Tuesday, October 18, 2016

The Pursuit of Perfection

The fall is absolutely flying by! Maybe it's the days starting to get shorter, but whatever it was, I've spent a lot of time feeling like I'm doing sprints on a hamster wheel. And when I start feeling like this, I wonder why we are always pushing ourselves to do it all, and have it all, in hopes that we might someday capture this notion of a perfect life. Whether we know it or not, pursuing perfection is something we all seem to do. You know, the goals that we all have- a good job, a happy marriage,  a healthy lifestyle, a plentiful savings account, and on and on. I want life to be good, no, better than good. I want life to be perfect. Or do I?

Let's start with the basics- a good job. It's where we spend most of our time so we should probably feel pretty happy there right? Well, I'm a few months in to my new job, and so far, so good. In fact, when one of my friend's was asking me how things were going, he laughed and said, "Wow, that's the first time I've heard you say positive things about your job since we've been friends!" Yikes! Well, I guess the change was a long time coming. Yet I still catch myself wondering, is this what I'm supposed to be doing? Do I have a better work-life balance? Do I have a supervisor who sees my potential and encourages my growth? Am I getting paid what I'm worth? Is my work effecting others in a positive way? Because if I don't have definitive answers to these questions, I manage to talk myself into searching for yet another new job. This makes me tired.

Okay, what about your health? Well, thanks to a pedometer challenge at work, I've become quite obsessed with how many steps I get in a day. I love how this has made me much more aware of the time I spend being active. It has also made me aware that I need more comfortable work shoes. At any rate, monitoring steps is good, but what experts also tell you to monitor is your blood pressure, cholesterol, blood sugar levels, heart rate, water intake, calorie intake, stress levels, and sleep cycles. That's a lot. That also explains why so many people have a Fitbit. It seems like a healthy lifestyle should be easy to maintain, yet there is constantly something that makes you fall off the horse...like french fries. And cupcakes. Why must these taste so good? And why must the couch be so comfortable? Ugh. This makes me feel defeated.

If you still don't think there's enough out there to perfect, let's add in some relationships. You've got to have your family time, your husband time, your girl time, your time with other couples, your time with his friends, your time with your friends, and then with whatever there is left, you get time for yourself. And don't forget that everyone else is also doing this at the same time and only by some miracle beyond time and space, the stars align and you actually get together for an evening. And when this happens, it's so much fun! You laugh, you tell stories, you get the scoop on each other's dirt, and you remember why you are so grateful to have these amazing people in your life. It makes me wish that it could happen more often, which in turn, makes me a little bit sad.

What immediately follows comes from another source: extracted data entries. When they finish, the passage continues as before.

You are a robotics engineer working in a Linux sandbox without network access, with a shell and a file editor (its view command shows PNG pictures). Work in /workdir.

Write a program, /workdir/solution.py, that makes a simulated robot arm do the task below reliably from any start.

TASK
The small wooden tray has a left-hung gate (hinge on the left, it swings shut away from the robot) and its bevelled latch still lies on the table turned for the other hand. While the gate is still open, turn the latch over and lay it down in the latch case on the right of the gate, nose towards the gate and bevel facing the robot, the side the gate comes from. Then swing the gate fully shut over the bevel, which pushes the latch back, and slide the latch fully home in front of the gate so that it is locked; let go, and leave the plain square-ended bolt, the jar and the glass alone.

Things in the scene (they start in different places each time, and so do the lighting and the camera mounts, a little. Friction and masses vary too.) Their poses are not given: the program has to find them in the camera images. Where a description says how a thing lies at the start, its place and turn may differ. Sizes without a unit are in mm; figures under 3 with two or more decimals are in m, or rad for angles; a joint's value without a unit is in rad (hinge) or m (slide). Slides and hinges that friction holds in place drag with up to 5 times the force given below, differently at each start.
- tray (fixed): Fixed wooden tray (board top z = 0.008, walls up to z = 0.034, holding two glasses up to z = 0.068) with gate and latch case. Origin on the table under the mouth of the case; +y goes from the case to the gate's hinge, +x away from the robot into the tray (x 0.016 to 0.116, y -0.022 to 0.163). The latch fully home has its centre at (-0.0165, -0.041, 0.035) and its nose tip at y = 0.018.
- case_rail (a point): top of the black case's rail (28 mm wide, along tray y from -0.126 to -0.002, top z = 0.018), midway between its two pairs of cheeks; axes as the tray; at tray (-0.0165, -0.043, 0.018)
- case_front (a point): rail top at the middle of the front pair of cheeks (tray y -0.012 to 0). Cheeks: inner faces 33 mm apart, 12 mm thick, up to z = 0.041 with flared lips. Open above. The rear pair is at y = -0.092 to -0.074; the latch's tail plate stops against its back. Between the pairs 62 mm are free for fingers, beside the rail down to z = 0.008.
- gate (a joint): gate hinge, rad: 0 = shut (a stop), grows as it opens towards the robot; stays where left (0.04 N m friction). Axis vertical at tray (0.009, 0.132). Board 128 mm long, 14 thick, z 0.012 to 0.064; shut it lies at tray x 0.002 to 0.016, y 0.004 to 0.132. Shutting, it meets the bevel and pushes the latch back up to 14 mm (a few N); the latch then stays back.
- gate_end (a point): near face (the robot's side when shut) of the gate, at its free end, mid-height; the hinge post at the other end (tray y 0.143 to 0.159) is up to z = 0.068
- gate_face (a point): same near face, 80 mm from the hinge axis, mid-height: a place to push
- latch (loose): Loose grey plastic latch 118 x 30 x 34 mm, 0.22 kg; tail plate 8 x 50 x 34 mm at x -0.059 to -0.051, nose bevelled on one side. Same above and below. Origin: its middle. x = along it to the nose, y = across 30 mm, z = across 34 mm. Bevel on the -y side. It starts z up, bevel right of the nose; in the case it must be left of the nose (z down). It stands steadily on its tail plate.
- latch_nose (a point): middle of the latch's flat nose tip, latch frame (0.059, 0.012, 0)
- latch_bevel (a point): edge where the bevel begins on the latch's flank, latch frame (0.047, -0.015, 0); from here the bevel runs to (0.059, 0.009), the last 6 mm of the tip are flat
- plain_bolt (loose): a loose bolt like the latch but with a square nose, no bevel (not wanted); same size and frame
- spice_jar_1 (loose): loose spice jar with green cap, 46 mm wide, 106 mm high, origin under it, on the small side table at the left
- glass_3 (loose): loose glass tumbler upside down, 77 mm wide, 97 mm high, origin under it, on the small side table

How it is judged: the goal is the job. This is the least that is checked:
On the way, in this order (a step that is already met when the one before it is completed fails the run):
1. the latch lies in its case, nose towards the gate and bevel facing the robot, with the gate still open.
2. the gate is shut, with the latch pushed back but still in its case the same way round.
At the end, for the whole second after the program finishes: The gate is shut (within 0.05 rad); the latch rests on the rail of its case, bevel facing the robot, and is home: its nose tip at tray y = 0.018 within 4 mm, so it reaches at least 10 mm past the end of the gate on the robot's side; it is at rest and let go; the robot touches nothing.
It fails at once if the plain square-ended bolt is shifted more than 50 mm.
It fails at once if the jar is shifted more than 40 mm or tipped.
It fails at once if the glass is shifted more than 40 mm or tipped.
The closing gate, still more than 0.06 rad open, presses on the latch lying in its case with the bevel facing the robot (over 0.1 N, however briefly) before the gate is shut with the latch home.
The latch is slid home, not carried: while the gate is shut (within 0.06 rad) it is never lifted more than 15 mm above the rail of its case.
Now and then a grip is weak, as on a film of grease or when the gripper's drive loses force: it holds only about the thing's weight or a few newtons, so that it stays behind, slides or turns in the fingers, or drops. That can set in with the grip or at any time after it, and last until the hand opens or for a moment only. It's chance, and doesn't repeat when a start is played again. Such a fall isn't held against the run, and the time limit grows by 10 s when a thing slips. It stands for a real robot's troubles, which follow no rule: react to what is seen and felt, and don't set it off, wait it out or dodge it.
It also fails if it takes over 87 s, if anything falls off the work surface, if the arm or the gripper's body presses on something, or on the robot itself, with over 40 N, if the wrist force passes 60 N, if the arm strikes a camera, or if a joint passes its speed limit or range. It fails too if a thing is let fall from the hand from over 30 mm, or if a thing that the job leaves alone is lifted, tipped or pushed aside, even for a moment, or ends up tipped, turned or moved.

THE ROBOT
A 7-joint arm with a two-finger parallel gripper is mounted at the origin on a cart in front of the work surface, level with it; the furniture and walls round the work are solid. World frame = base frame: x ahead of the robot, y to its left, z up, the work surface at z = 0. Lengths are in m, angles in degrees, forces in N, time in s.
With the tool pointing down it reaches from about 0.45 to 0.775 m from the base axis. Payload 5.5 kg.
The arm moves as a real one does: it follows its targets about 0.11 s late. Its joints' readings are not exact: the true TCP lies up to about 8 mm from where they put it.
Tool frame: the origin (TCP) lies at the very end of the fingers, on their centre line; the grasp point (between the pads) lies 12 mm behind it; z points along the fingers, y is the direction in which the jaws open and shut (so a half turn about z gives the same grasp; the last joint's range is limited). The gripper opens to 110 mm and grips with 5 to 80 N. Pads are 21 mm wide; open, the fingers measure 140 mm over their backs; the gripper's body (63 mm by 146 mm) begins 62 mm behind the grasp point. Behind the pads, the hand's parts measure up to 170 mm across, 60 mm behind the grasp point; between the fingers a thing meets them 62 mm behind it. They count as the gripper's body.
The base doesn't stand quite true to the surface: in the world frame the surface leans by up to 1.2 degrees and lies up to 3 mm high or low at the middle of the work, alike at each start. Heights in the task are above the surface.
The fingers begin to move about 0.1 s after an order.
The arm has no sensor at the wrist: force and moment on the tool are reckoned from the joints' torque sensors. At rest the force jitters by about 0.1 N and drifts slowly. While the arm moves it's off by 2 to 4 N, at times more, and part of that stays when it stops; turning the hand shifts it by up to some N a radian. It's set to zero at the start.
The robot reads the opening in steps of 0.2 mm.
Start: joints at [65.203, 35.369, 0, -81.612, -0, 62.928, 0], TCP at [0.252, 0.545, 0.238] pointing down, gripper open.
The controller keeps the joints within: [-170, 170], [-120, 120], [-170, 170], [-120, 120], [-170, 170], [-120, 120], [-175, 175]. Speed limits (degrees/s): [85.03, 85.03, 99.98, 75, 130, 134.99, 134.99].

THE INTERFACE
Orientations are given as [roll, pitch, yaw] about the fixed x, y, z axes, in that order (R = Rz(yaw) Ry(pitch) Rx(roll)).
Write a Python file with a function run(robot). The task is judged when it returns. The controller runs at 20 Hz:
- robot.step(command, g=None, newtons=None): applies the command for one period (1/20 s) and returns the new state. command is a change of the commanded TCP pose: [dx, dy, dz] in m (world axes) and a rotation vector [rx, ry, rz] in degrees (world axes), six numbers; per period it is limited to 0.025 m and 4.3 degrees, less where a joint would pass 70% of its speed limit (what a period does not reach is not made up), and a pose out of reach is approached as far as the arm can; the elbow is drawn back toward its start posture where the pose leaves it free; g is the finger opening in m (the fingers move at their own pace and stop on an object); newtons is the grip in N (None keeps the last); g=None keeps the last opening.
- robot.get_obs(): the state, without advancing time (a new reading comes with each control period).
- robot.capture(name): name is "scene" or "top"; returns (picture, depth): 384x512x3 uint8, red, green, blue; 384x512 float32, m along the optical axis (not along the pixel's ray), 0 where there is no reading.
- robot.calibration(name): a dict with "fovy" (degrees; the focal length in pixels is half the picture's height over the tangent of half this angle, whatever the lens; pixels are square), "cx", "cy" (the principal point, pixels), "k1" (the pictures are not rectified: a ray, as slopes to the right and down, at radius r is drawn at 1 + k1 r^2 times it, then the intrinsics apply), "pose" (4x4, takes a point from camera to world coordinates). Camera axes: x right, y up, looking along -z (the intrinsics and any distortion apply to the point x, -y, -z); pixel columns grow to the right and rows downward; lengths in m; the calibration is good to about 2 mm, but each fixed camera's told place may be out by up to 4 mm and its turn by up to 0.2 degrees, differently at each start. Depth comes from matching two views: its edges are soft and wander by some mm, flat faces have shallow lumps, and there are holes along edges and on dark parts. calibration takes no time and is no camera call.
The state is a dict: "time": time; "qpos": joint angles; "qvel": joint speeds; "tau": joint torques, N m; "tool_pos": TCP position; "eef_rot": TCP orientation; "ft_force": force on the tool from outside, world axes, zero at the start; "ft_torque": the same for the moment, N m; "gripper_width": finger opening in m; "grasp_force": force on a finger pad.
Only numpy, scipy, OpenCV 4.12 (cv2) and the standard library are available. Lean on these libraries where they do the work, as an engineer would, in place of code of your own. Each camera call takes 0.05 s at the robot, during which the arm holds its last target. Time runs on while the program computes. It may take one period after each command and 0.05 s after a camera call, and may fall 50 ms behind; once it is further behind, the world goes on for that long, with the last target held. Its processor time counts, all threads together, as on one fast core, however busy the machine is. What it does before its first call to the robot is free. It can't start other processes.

Tired, defeated and sad...sounds a little less than perfect, right? But while I have these less than stellar feelings, I just have to remind myself that it's all about a change in perspective. So, going back to my original statement, should we all be searching for that perfect life? I think maybe not, because quite frankly, I'm not sure it exists. I'd rather be fabulous and happy, ready for the hanging curve that I can hit out of the park, than constantly searching for the best and feeling defeated when I miss. My wisdom says take a walk, ask for the raise, hug your husband, always eat the cupcake, and you'll be just fine.